Sunday, July 29, 2012

3-D Tissue Chips for Drug Screening

NIH through the National Center for Advancing Translational Sciences (NCATS) has funded seventeen grants for up to $70 million over five years to create 3-D chips with living cells and tissues to accurately model the structure and function of human organs.

More than 30 percent of promising medications have failed in human clinical trials because they are determined to be toxic despite promising pre-clinical studies in animal models. Tissue chips, which are a newer human cell-based approach, may enable scientists to predict more accurately how effective a therapeutic candidate would be in clinical studies.

Tissue chips merge techniques from the computer industry with modern tissue engineering by combining miniature models of living organ tissues on a transparent microchip. Ranging in size from a quarter to the size of a house key, the chips are lined with living cells and contain features designed to replicate the complex biological functions of specific organs.

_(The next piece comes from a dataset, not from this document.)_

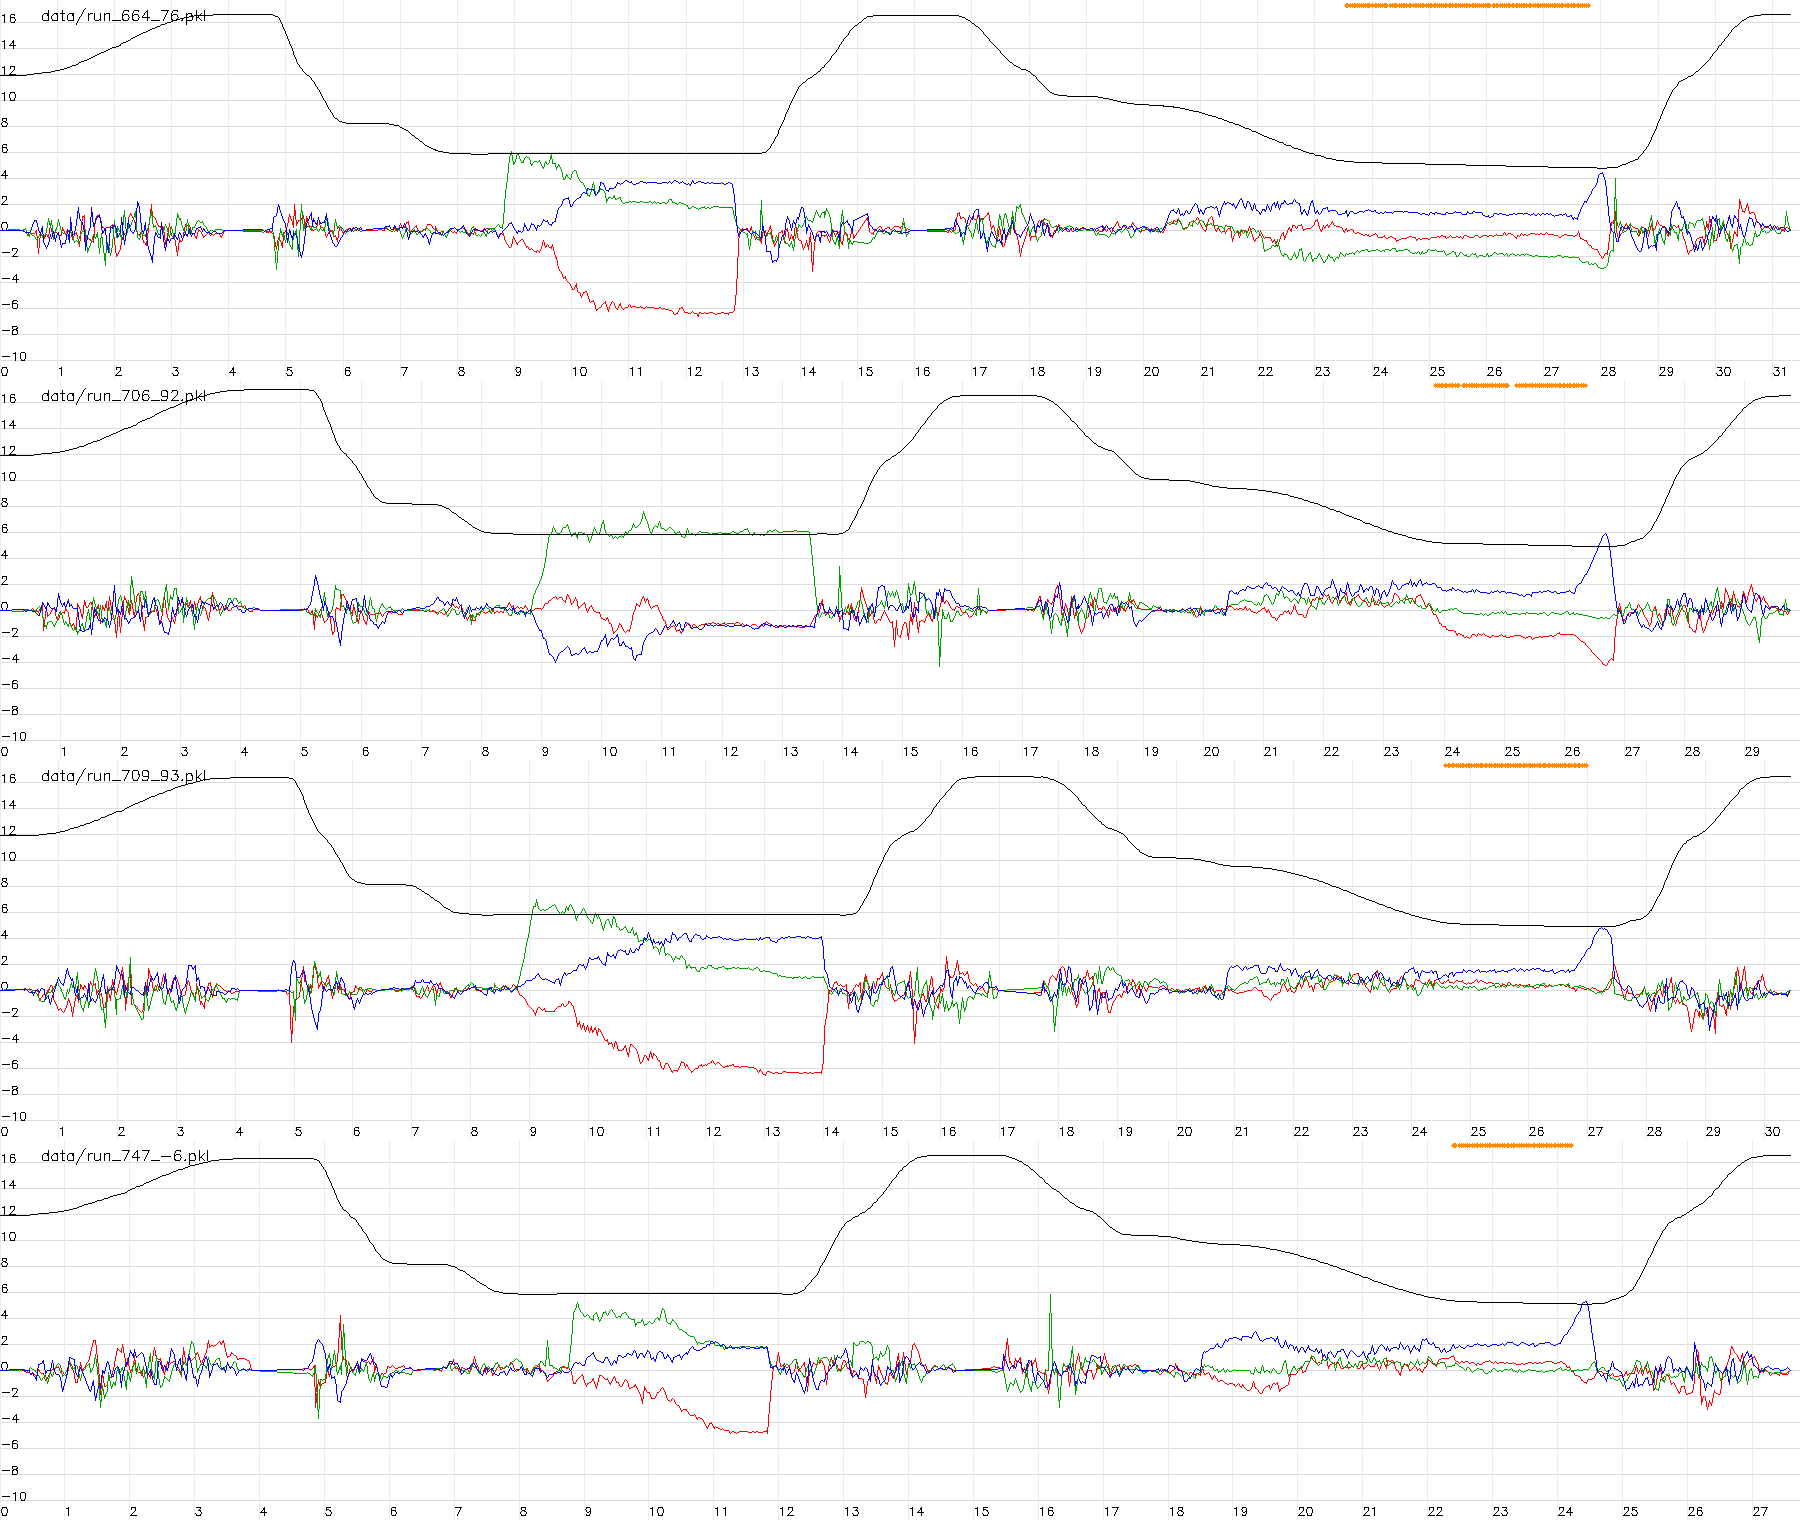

Once developed, these tissue chips will be tested with compounds known to be safe or toxic in humans to help identify the most reliable drug safety signals. This will ultimately advance research to help predict the safety of potential drugs in a faster and more cost-effective way.

Ten of the awards will support studies to develop 3-D cellular microsystems that represent a number of human organ systems. These bioengineered devices will be functionally relevant and accurately reflect the complexity of the tissue of origin, including genomic diversity, disease complexity, and pharmacological response.

The other seven awards will explore the potential of stem and progenitor cells to differentiate multiple cell types that represent the cellular architecture within organ systems. These could act as a source of cells to populate tissue chips.

The NIH tissue chip for drug screening initiative is the result of collaboration between NIH’s Common Fund and the National Institute of Neurological Disorders and Stroke, DARPA, and FDA. The NIH and DARPA programs will be coordinated closely.

For example, DARPA has entered into cooperative agreements with two of the NIH recipients, the Wyss Institute at Harvard and MIT to develop engineering platforms capable of integrating 10 or more organ systems. FDA will help explore how this new technology may be used to assess drug safety prior to approval for first-in-human studies.